Everything unfolded of its own accord, naturally, like grass growing in the yard, only very swiftly. Svistalov, the arrogant and influential production manager of this hallowed, distinguished theater, treated Tengiz with uncharacteristic respect, getting him a bit confused with Temur Chkheidze. He gave the green light to all the theater workshops and departments, and they got right down to work—there had never been a light so green! Everyone knew Svistalov’s character; he loved to throw his weight around. He had argued with Borovsky, had put obstacles in the way of Barkhin, and had even set the dogs on Sheintsis—in other words, he had played dirty and interfered with all, all of Nora’s favorite set designers … A miracle, it was just a miracle! Perhaps the administrator really was touched by Tengiz’s appearance, by outward considerations; for some reason, people in Russia did like Georgians, in contrast to Jews, Armenians, or Azeris …
They floated arm in arm, the two of them in a cloud of love, through the staff-only entrance. The doorman and the buffet servers smiled at them, and their happiness wove such a lovely cocoon around them that Nora felt, as they moved along in harmony with each other, that they were like figure skaters, or ballet dancers, and they were flying, flying …
The play was shut down on the eve of the premiere. They managed only to perform the dress rehearsal, all the sets in place. When their own people in the audience, relatives and close friends, began to disperse, and only the administrators and Party bigwigs, thirsting for blood, remained (they had come intentionally one day earlier than they had promised), it became clear that a scandal was brewing, and Tengiz went out onto the stage and requested that the dear members of the audience stay for a discussion of the play. But the ministerial special forces, the Party hacks, only grew more incensed at this, and it took them just fifteen minutes to kill the play.
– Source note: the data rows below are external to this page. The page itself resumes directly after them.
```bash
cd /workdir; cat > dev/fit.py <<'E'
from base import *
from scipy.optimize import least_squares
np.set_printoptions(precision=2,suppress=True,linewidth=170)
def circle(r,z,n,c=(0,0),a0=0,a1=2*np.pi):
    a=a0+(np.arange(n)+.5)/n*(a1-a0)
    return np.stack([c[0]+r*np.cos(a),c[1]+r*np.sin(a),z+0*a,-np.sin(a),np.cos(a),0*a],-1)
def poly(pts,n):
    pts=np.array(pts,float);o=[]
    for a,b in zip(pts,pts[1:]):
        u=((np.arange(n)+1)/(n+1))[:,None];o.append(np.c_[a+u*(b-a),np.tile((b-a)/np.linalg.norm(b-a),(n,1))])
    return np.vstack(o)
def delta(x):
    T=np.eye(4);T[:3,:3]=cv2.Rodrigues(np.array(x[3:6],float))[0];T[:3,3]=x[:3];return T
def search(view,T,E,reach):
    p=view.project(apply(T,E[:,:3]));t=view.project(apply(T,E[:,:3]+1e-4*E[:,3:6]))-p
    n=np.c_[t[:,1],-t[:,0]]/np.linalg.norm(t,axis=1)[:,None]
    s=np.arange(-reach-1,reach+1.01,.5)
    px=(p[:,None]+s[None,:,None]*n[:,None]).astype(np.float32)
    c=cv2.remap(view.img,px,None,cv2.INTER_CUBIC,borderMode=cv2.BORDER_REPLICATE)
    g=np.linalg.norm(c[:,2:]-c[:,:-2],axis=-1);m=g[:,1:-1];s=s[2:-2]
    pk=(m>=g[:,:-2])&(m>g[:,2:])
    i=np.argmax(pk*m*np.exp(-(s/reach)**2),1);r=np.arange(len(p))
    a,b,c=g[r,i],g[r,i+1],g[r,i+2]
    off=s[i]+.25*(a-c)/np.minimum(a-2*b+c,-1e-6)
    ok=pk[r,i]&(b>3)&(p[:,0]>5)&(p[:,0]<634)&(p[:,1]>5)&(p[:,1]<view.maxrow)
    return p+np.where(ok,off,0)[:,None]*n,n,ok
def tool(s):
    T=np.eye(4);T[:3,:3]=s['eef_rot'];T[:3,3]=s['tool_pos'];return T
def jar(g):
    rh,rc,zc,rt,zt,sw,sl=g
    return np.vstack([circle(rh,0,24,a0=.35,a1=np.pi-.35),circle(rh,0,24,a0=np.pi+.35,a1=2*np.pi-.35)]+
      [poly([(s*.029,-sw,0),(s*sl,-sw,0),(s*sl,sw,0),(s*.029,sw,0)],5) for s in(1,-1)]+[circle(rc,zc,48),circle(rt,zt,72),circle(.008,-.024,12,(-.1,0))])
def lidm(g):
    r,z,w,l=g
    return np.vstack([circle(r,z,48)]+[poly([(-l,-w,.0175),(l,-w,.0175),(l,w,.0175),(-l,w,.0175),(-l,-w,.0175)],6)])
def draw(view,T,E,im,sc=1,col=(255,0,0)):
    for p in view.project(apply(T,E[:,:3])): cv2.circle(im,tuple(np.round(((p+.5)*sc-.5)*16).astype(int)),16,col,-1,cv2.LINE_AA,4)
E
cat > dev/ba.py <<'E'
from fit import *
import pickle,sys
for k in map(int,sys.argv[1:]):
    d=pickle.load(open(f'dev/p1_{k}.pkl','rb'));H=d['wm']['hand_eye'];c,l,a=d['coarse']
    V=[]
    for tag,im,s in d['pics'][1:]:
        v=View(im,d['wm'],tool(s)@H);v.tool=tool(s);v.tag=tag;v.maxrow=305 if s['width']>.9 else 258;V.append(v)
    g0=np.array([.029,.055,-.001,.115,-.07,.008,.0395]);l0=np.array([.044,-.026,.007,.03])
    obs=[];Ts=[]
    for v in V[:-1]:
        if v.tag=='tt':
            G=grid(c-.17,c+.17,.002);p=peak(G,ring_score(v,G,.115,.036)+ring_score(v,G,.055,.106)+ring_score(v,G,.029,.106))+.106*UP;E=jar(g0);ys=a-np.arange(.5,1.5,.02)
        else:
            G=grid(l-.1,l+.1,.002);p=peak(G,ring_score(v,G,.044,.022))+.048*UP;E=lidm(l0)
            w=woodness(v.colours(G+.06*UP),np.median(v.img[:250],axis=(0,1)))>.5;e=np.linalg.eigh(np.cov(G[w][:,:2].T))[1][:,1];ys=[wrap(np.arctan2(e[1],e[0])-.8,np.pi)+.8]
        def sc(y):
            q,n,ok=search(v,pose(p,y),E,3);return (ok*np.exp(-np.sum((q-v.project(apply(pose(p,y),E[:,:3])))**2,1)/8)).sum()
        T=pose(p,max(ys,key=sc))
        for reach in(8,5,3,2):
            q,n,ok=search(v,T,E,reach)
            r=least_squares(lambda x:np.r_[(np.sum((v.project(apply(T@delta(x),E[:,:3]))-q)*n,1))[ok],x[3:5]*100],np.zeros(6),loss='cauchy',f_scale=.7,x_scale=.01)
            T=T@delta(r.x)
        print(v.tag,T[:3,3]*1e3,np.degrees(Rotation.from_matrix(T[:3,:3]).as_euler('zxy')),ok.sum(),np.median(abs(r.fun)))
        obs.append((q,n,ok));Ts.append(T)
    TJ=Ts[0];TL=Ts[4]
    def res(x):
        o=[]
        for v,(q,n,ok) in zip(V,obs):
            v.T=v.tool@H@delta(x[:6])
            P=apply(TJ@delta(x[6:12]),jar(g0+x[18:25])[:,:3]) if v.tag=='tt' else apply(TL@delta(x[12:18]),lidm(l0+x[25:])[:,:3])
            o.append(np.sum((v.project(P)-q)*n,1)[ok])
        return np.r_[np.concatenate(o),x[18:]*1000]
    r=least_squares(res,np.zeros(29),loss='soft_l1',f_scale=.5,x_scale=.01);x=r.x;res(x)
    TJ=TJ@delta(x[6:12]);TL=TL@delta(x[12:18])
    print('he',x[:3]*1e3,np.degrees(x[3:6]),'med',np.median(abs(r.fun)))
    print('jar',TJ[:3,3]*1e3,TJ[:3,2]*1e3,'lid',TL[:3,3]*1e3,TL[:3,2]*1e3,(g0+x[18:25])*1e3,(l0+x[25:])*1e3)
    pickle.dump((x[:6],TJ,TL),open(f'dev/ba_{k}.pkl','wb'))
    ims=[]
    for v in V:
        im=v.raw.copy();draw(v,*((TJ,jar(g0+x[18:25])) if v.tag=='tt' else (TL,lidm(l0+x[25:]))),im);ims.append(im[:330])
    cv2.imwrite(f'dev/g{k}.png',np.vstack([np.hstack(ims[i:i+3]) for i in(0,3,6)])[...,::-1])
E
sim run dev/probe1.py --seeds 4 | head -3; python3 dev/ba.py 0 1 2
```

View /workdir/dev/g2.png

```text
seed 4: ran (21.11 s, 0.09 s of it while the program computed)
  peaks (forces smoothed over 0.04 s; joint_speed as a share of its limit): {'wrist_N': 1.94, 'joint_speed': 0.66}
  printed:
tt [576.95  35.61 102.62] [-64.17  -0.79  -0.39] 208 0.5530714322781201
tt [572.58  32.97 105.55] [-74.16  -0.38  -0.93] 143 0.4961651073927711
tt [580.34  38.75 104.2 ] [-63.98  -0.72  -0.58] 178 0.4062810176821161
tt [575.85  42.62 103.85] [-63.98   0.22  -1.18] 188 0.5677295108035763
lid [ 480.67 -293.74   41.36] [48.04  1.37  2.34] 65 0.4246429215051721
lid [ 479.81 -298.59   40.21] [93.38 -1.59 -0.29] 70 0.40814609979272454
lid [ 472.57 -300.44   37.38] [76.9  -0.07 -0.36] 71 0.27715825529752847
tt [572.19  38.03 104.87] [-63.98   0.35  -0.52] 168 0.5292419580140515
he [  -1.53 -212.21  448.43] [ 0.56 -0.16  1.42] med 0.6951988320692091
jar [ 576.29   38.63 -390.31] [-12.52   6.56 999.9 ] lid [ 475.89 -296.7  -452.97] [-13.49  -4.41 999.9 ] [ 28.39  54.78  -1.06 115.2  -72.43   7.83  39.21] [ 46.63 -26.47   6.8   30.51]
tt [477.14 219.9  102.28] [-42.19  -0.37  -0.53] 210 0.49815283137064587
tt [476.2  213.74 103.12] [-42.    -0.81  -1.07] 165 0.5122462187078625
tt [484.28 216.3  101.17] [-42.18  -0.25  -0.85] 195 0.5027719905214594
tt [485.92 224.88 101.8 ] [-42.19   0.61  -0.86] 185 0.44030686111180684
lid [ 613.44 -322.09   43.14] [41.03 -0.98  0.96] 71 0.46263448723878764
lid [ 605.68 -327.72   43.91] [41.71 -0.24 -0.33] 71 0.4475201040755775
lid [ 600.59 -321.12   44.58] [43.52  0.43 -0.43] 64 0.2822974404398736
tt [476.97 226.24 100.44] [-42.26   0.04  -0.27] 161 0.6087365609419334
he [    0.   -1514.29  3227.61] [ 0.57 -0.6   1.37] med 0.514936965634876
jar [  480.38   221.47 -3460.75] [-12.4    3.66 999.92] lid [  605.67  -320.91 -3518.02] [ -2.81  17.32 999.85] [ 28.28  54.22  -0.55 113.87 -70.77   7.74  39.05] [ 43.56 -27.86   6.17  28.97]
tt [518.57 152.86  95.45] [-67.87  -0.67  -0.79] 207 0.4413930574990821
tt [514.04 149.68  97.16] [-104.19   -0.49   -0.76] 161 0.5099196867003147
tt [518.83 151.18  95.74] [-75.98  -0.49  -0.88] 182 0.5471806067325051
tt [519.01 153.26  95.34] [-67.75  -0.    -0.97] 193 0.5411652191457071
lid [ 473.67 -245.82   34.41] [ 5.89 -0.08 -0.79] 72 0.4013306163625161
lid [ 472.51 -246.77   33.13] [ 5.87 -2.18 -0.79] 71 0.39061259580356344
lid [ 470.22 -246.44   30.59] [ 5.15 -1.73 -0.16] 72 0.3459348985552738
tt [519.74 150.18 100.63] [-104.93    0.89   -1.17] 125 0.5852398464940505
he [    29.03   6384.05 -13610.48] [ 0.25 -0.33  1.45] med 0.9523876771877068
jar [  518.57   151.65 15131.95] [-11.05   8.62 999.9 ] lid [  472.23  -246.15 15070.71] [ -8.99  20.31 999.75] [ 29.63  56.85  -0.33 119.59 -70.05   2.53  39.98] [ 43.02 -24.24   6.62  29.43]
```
Tengiz mounted the stage again, together with Nora, whom he led, very respectfully, by the hand, and said, in a loud voice livid with rage: “Respected guests! You allowed Efros to play his Three Sisters thirty-three times! Is our Three Sisters really that much better?”
Nora accompanied him to the airport. A gloomy spring, without a single sunny day, and a gloomy Tengiz. He seemed not to see Nora at all; no one smiled at them anymore; the love cloud had vanished. He was flying to Tbilisi, back to his wife and daughter, in a heavy metal airplane. He stood there dejected, unshaven, graying at the temples, with his sloping Neanderthal forehead, reeking of stale alcohol, sweat, and, surprisingly, tangerines. He took a tangerine out of his pocket, thrust it into her hand, winked, gave her a peck on the cheek, and hurried to the boarding area.